The QLDC ratepayers currently own 75.01% of QAC. Even people who know very little about business will know that very bad things can happen below 75%. Control of an entire business can change.

And where is that Martin Jenkins airport impact report that almost certainly helped Jim Boult secure a second term as Mayor by promising full community consultation on proposed airport expansion?

Crux has asked the council where that report is and whether it is being edited before being released to the public.

Here’s the full response to our questions from QLDC’s marketing and comms team.

Can you let us know when the Martin Jenkins airport report will be released and if QLDC or QAC has any right to review and change the document before the public sees it? Have changes been made - or will the report be 100% unseen and unedited by QLDC and QAC? Will the community get see both the original and changed documents if changes are made?

“We are currently planning on sending the report to councillors in a workshop in the second half of May (the date of the workshop is to be confirmed). We expect to release it to the public shortly after the workshop. 

The report will be made public as it is delivered to QLDC. It would obviously not be appropriate for it to be edited by QLDC or QAC.”

Why is it taking so long - especially as councillors have already been asked to vote on the SOI - a vote that was supposed to be informed by the MJ report?

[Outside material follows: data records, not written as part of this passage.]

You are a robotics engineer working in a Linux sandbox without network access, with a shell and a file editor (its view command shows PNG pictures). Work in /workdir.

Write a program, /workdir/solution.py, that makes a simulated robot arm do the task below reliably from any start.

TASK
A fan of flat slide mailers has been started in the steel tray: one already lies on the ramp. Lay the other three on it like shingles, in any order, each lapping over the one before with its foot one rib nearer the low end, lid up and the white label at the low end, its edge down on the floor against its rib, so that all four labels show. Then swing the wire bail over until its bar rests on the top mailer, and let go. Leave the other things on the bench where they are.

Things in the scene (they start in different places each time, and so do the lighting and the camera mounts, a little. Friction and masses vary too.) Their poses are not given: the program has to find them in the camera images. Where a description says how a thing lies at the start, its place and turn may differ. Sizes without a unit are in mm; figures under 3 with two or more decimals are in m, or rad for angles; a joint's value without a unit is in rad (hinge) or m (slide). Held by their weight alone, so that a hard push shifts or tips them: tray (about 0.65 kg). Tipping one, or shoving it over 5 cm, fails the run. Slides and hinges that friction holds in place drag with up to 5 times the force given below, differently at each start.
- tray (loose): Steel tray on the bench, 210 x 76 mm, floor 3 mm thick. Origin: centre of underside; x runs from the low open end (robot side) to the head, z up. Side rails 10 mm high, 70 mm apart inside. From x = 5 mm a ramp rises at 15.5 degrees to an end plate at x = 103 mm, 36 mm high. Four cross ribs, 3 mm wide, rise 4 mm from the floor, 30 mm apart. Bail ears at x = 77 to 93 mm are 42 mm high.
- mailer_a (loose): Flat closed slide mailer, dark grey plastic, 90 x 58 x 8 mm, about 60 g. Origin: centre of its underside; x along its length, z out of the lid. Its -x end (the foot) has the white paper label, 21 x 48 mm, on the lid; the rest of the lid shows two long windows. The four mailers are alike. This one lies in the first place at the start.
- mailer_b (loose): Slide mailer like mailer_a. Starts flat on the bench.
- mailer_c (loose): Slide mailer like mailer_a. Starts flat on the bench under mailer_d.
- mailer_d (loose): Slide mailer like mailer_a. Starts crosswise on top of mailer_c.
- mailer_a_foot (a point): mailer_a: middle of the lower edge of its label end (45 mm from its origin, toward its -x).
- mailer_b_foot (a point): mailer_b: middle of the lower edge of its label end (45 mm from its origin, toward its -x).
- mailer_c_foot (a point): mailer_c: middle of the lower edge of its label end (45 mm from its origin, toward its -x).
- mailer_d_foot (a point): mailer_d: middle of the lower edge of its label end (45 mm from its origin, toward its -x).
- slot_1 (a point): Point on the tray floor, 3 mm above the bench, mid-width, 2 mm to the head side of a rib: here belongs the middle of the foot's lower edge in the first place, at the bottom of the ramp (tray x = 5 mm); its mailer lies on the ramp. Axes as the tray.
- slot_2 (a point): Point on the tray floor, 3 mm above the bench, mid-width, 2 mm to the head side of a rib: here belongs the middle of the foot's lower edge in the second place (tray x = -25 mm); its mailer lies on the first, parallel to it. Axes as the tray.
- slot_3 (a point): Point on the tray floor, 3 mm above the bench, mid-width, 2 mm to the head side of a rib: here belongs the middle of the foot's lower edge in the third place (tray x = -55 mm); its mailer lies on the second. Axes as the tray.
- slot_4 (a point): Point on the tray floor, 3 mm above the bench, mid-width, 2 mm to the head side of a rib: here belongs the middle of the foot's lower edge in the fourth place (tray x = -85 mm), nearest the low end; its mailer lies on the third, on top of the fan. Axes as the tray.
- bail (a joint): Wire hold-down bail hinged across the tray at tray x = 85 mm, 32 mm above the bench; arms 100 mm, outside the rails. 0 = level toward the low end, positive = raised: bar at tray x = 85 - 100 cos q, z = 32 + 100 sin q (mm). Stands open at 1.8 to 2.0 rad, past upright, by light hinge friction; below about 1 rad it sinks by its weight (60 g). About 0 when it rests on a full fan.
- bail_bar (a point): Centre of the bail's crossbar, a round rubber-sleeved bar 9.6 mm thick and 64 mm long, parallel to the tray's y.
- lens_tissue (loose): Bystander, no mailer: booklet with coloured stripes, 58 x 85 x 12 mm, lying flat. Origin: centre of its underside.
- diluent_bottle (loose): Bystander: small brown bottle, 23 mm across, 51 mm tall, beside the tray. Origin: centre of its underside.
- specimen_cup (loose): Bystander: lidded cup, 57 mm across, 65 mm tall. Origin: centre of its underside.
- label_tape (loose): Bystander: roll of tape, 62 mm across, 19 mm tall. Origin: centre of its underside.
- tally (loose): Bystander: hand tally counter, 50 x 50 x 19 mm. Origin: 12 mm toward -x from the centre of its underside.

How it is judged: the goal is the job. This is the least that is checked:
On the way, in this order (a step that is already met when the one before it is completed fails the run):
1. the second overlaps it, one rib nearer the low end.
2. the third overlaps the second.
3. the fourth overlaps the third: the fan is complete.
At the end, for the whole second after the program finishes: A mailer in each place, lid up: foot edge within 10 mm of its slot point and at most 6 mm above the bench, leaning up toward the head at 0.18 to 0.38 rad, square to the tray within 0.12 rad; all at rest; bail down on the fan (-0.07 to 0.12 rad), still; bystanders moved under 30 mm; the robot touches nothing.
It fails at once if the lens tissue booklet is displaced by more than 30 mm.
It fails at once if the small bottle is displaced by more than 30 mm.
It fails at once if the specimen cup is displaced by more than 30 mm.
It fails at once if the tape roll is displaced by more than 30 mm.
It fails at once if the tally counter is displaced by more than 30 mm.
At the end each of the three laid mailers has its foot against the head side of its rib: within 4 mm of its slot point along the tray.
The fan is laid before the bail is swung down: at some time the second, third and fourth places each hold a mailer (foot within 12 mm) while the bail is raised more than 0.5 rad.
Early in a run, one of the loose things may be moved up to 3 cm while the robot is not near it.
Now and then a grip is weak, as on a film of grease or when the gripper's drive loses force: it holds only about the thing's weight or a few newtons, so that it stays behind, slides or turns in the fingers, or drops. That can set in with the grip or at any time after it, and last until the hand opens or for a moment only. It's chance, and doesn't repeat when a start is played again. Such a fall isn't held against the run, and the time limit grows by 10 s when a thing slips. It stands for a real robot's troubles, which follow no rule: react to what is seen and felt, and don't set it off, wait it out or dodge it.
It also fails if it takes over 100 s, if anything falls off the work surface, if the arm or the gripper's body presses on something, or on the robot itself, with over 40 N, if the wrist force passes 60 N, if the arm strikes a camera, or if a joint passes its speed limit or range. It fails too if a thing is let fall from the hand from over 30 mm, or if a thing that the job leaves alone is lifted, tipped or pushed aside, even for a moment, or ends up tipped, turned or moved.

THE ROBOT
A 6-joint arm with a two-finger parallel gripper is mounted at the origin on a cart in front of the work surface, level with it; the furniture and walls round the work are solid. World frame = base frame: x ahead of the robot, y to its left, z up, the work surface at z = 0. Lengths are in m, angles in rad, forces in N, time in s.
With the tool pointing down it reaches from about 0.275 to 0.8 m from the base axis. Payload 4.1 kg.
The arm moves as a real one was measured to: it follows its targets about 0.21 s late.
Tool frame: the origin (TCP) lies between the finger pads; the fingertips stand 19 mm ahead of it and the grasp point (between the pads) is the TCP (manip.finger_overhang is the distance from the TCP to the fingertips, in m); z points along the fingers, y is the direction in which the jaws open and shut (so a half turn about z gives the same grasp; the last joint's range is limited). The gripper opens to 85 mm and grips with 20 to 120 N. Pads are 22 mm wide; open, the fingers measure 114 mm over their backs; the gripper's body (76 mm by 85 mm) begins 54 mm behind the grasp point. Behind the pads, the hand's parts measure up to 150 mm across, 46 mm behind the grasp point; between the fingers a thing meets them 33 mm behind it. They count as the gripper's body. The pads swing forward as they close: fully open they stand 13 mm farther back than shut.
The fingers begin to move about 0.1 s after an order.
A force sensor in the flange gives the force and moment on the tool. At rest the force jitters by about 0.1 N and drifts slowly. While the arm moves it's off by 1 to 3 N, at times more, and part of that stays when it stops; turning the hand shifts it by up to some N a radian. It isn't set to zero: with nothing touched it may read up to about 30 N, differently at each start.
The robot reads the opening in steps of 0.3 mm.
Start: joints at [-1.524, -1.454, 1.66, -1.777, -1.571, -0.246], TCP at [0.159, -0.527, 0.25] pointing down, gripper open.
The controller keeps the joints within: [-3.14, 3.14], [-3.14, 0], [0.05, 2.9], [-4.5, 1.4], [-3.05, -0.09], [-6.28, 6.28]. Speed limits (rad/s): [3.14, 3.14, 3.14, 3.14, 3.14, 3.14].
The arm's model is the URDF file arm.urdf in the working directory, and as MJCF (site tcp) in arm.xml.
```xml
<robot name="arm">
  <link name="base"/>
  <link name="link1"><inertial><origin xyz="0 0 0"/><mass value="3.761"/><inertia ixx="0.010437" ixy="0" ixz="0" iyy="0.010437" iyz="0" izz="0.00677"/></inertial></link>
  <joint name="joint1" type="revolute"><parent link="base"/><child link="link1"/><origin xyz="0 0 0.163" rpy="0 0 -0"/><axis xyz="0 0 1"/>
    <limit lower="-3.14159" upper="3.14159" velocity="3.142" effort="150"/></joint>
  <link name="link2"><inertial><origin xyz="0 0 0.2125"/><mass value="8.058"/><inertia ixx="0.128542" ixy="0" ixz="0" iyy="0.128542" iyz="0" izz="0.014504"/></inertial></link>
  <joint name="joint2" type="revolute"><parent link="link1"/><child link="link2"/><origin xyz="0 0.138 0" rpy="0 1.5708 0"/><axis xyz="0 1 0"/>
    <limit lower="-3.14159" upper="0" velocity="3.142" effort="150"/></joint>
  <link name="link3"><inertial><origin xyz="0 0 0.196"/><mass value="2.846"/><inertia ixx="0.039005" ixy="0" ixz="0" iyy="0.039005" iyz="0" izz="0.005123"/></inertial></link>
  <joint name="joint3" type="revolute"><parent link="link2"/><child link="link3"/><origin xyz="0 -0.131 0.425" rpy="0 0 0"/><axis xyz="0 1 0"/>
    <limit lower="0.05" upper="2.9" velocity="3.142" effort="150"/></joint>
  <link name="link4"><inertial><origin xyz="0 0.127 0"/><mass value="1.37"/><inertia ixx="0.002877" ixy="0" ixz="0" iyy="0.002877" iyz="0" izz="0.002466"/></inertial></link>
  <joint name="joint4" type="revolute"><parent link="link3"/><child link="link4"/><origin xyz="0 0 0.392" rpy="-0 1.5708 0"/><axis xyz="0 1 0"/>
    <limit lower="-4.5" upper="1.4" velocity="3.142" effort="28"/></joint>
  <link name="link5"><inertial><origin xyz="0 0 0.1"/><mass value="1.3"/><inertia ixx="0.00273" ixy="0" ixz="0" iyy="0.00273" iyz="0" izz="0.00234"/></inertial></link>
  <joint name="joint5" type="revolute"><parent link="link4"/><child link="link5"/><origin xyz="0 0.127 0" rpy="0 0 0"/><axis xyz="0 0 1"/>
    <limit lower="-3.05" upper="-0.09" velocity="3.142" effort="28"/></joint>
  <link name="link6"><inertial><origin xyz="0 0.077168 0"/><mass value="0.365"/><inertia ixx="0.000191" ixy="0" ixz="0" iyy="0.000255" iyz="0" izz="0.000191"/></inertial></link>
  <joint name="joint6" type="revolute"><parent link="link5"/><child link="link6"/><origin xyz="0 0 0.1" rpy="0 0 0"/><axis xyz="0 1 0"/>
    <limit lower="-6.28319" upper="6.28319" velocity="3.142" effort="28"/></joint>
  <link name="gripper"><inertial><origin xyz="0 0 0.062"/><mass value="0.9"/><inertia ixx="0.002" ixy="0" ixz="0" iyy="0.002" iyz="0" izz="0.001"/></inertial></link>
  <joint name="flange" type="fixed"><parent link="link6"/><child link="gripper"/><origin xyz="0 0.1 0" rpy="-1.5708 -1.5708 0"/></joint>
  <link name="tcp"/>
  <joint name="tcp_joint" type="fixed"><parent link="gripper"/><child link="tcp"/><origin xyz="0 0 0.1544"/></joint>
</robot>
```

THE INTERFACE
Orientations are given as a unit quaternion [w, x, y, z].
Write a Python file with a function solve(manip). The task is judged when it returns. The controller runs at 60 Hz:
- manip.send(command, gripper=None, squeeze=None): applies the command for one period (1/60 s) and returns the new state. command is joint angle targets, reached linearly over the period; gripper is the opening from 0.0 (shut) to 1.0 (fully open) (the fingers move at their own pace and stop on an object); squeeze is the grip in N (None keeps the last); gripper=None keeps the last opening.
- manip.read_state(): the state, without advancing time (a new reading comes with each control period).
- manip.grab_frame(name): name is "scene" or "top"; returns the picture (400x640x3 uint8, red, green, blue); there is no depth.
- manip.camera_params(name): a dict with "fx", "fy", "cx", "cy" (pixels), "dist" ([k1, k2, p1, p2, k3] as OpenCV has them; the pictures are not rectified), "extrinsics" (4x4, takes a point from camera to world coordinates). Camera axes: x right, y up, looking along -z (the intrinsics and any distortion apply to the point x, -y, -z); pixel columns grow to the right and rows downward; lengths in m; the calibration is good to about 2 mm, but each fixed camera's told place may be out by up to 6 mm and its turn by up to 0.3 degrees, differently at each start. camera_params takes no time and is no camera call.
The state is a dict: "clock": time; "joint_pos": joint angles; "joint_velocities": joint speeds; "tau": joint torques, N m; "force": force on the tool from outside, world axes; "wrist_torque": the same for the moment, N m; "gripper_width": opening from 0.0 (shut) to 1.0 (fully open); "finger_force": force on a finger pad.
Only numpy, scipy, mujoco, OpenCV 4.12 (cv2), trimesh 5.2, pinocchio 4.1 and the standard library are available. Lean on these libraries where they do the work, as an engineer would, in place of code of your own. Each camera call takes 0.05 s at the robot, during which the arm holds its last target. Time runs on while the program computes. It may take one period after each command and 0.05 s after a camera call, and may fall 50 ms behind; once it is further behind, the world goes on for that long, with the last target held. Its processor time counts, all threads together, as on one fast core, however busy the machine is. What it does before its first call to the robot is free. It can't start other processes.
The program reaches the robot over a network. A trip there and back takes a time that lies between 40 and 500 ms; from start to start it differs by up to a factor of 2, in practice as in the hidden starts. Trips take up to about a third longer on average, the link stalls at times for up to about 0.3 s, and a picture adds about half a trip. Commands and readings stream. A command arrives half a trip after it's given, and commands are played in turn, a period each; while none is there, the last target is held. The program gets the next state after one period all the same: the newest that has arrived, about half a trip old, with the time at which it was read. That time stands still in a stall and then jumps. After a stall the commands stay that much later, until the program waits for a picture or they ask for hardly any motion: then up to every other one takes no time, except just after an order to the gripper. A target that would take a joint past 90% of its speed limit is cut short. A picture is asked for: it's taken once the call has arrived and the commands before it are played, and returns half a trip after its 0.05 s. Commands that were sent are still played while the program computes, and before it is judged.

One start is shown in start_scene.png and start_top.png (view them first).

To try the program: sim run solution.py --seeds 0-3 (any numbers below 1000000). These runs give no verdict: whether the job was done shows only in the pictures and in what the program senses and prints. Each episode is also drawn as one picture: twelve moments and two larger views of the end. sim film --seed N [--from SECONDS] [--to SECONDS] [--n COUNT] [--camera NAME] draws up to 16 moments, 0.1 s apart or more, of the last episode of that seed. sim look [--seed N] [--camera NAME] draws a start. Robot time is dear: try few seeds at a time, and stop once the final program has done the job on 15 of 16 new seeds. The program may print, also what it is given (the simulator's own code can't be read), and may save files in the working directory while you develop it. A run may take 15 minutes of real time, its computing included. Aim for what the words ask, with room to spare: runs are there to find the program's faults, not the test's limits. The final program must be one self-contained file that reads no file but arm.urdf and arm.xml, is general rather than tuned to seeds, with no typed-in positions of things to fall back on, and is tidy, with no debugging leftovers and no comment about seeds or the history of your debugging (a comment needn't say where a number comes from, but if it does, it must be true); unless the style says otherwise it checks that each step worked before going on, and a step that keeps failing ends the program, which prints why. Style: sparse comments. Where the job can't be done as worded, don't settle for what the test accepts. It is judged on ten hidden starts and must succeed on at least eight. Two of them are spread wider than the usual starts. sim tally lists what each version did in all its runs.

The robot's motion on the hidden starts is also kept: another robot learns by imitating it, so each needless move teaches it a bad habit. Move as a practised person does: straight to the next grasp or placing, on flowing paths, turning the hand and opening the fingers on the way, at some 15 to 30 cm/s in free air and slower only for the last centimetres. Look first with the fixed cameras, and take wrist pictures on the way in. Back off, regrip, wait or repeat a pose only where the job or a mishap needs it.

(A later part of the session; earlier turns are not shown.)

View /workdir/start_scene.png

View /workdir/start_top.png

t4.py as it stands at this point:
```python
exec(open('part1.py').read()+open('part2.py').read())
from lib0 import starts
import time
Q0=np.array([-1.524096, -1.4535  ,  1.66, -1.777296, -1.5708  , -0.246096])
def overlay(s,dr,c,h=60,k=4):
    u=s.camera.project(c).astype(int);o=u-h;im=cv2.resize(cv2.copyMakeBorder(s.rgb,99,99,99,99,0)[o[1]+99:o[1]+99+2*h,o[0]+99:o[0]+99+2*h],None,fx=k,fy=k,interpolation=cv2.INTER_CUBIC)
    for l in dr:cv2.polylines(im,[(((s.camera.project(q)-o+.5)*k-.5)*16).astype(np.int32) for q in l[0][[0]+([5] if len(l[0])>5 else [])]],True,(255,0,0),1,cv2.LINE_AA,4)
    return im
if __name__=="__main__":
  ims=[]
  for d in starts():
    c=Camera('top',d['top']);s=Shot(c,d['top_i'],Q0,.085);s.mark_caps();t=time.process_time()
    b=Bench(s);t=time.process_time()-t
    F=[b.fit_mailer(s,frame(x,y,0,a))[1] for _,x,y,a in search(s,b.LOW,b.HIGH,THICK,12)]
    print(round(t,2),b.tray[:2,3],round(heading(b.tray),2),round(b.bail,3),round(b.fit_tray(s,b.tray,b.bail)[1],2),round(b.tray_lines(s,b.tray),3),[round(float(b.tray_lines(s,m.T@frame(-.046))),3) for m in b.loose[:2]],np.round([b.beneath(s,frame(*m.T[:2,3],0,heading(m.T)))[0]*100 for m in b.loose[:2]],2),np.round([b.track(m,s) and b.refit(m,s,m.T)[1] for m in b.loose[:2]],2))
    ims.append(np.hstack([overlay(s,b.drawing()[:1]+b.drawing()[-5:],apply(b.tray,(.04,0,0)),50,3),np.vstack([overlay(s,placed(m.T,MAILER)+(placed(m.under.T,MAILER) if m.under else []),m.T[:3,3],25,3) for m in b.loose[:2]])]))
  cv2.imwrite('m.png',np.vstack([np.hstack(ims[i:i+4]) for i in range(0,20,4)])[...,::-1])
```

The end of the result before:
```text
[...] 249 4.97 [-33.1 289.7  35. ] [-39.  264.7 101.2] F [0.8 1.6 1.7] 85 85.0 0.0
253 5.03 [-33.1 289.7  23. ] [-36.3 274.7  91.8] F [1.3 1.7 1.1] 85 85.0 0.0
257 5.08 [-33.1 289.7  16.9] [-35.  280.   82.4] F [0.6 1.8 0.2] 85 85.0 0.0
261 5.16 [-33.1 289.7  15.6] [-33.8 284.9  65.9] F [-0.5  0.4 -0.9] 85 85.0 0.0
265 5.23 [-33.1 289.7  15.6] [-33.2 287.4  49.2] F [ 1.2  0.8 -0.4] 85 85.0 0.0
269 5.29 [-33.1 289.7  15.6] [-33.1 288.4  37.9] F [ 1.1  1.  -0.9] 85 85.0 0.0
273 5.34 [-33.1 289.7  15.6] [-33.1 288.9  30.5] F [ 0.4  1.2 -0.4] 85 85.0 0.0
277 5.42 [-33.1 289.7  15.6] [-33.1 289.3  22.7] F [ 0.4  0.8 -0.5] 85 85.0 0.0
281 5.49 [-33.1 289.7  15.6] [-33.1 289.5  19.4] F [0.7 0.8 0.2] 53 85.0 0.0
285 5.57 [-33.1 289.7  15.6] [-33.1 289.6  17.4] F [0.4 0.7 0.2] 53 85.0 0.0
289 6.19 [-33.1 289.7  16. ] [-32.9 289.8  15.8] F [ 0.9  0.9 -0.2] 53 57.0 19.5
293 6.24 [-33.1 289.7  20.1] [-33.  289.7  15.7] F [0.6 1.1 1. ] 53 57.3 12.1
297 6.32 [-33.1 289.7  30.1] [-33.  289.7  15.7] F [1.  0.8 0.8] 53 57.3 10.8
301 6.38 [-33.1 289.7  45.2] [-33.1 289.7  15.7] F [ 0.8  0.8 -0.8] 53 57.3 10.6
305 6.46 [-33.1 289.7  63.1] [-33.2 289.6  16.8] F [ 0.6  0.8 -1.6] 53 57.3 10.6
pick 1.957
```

“The report was expected to be released earlier, but the timeline associated with the report was severely impacted by COVID-19.”

“The SOI was drafted pre-COVID; council took the pragmatic approach to adopt the SOI but recognise that it doesn’t reflect the current situation. The directive from councillors was for QAC to come back with a modified, updated SOI in October that better reflects the realities of the post-COVID-19 situation. This will give QAC a significant amount of time for their new approach to be considered.”

The answer to our question about changes to the MJ report is ambiguous, saying only that it would be inappropriate, not that it would not happen. It is important to note that QLDC “workshops” involve no minutes or records being kept. There is no public scrutiny of these workshops where a lot of council business is guided and decided.

So, if this was a residents' battle-planning meeting there would be cause for concern that something big was about to happen. Maybe something linked to the real reason that Colin Keel gets paid so much. Something that no amount of expensive videos featuring cute security puppies or “the invention of human flight by Colin Keel” will solve.

Instead – it might be something to do with shops, car parks – and land. $1.2 billion of land by some estimates. Stuff currently owned by the ratepayer.

Important, strategic and expensive stuff that we should not allow to be stolen from us..

Of course – this could all be what QLDC’s comms people would call a “conspiracy theory”. But what’s the worst that could happen from getting more transparency around our airports?

They should after all have nothing whatsoever to hide from us – their majority shareholders.